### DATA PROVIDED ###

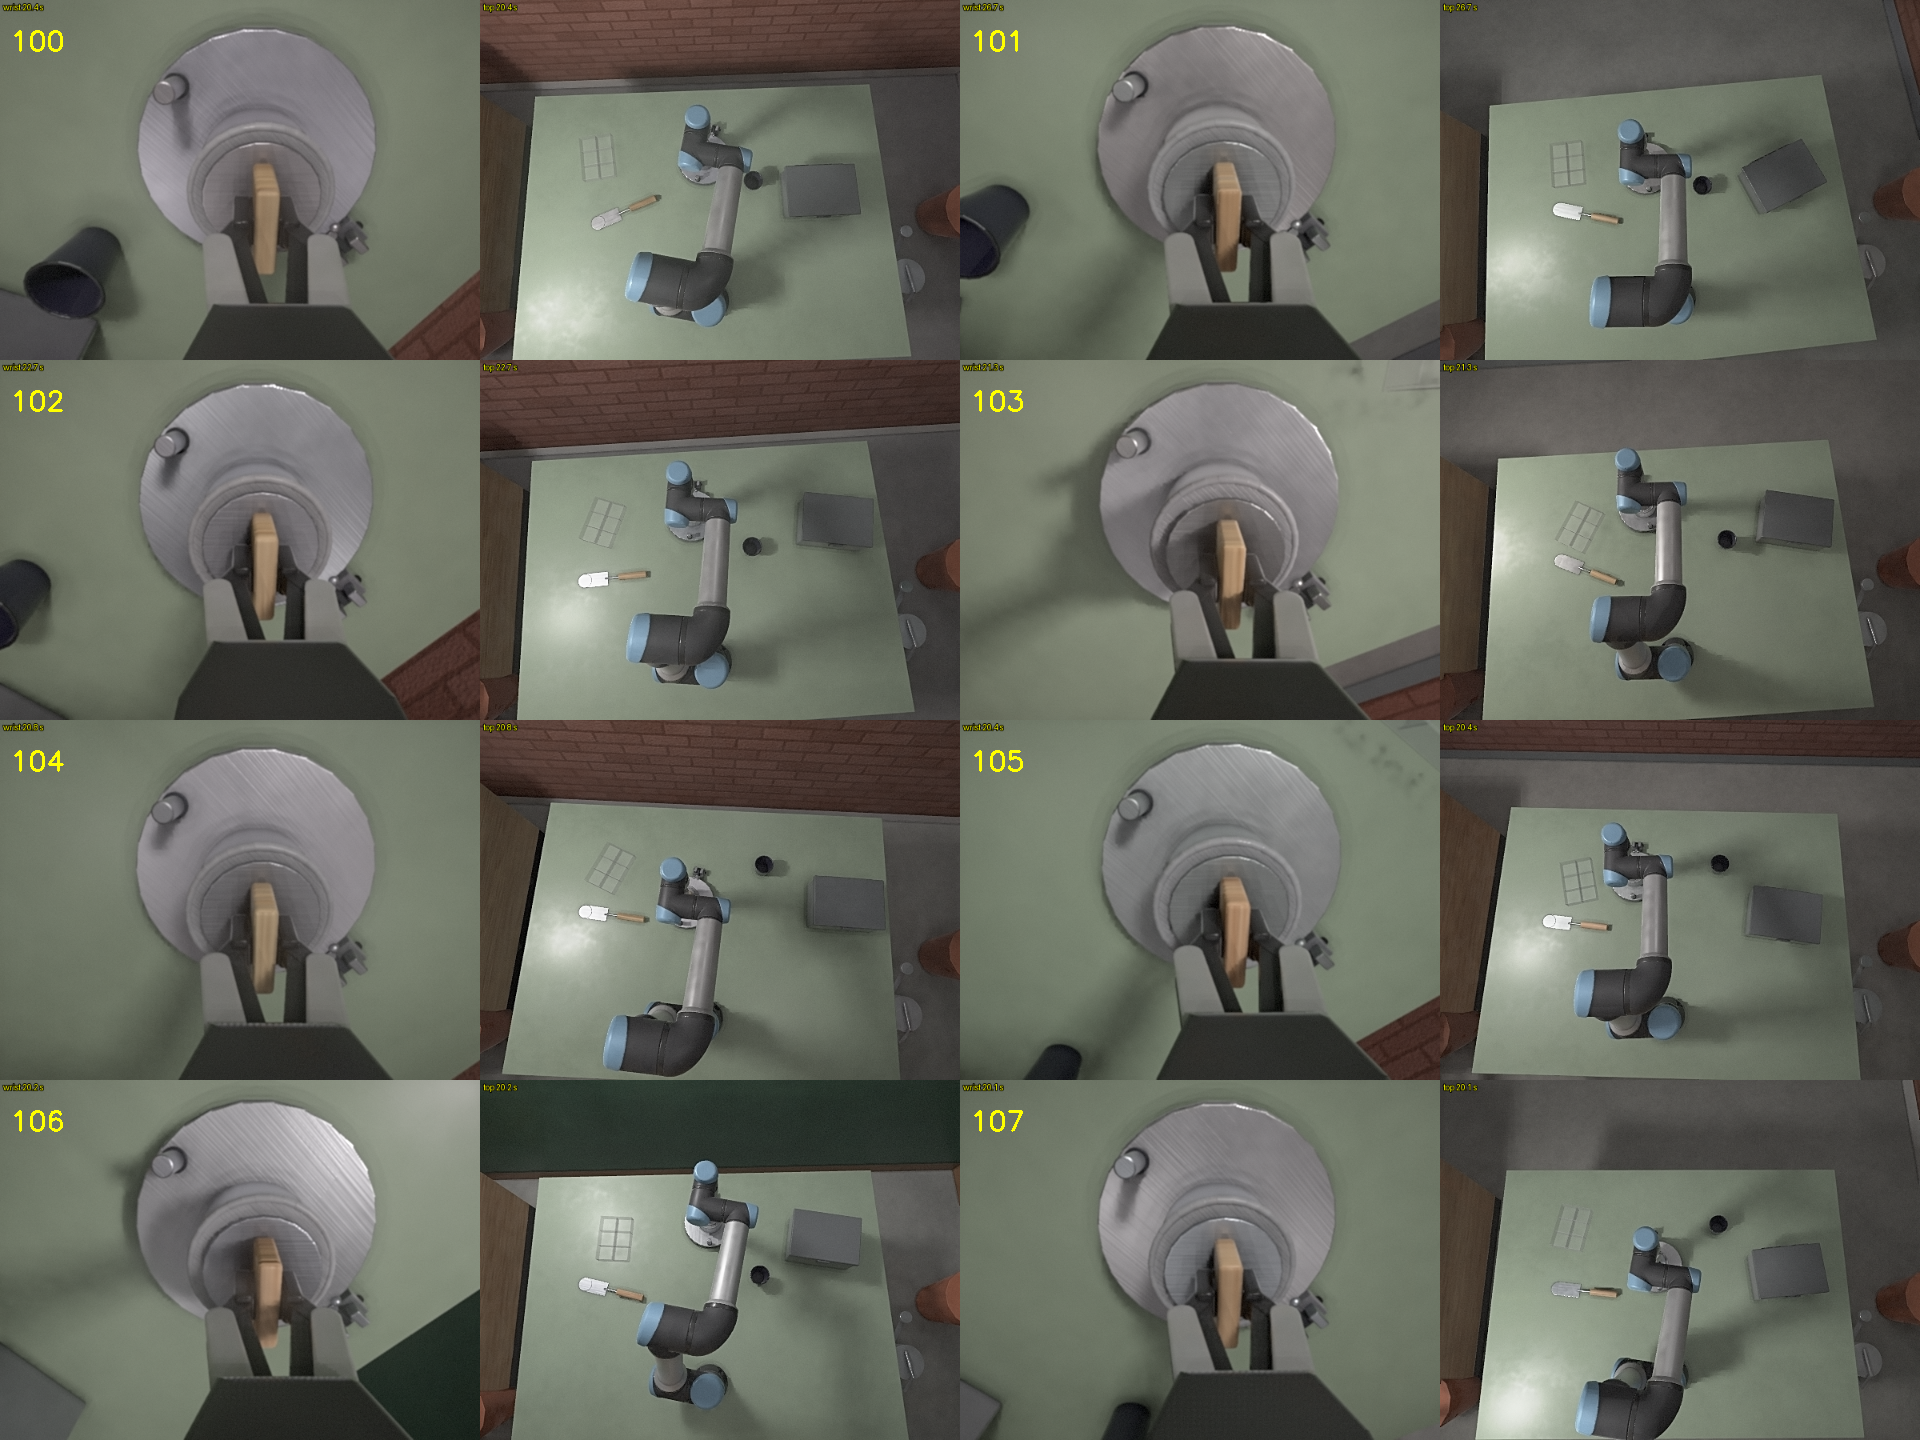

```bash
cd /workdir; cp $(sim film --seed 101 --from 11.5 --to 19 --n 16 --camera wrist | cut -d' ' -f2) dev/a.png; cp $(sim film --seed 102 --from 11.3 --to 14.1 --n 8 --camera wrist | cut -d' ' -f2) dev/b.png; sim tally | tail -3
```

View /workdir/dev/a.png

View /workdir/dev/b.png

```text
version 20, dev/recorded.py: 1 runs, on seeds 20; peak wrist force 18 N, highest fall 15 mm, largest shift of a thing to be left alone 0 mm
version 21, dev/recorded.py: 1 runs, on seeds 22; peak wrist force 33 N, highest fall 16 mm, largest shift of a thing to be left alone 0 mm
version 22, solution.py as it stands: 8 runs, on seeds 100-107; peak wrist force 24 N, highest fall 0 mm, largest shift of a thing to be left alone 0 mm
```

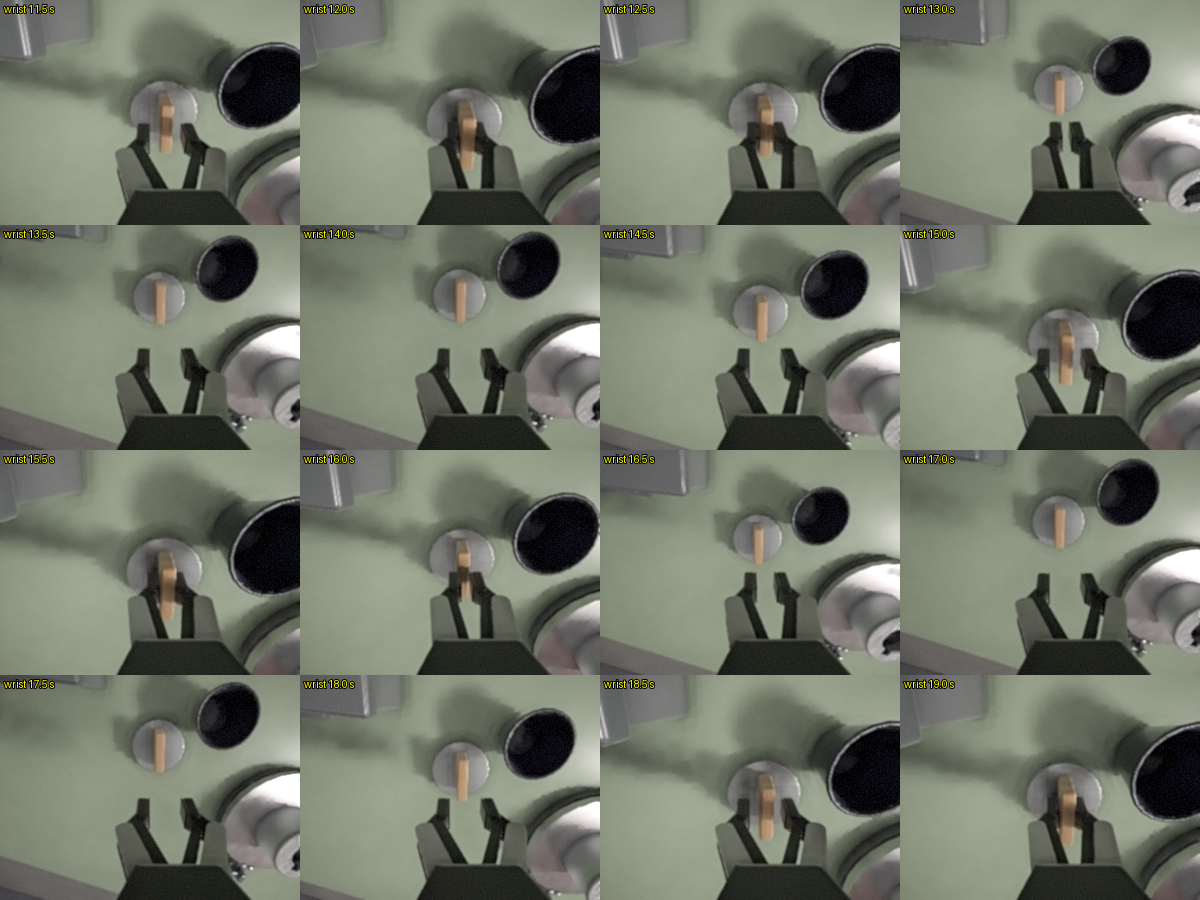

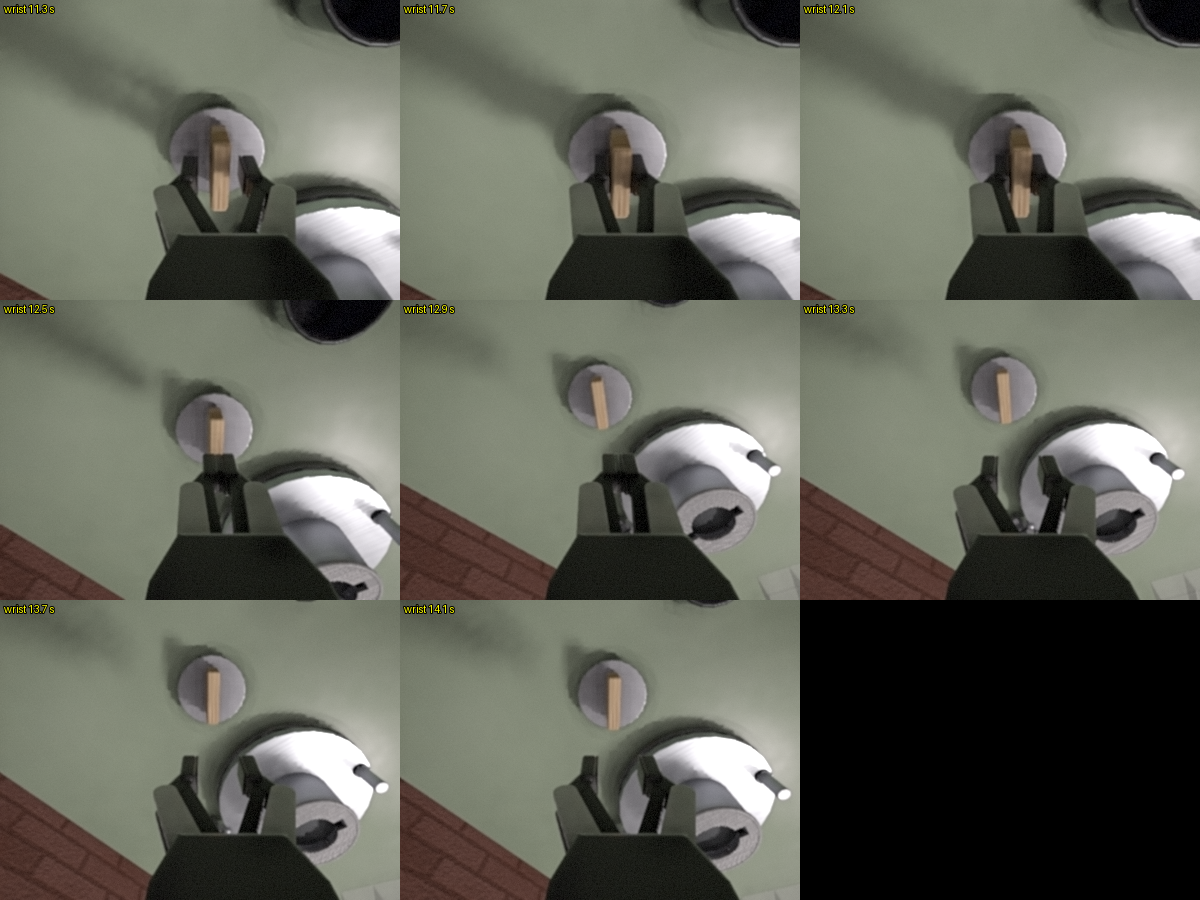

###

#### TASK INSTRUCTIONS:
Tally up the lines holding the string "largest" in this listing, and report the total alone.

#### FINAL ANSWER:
3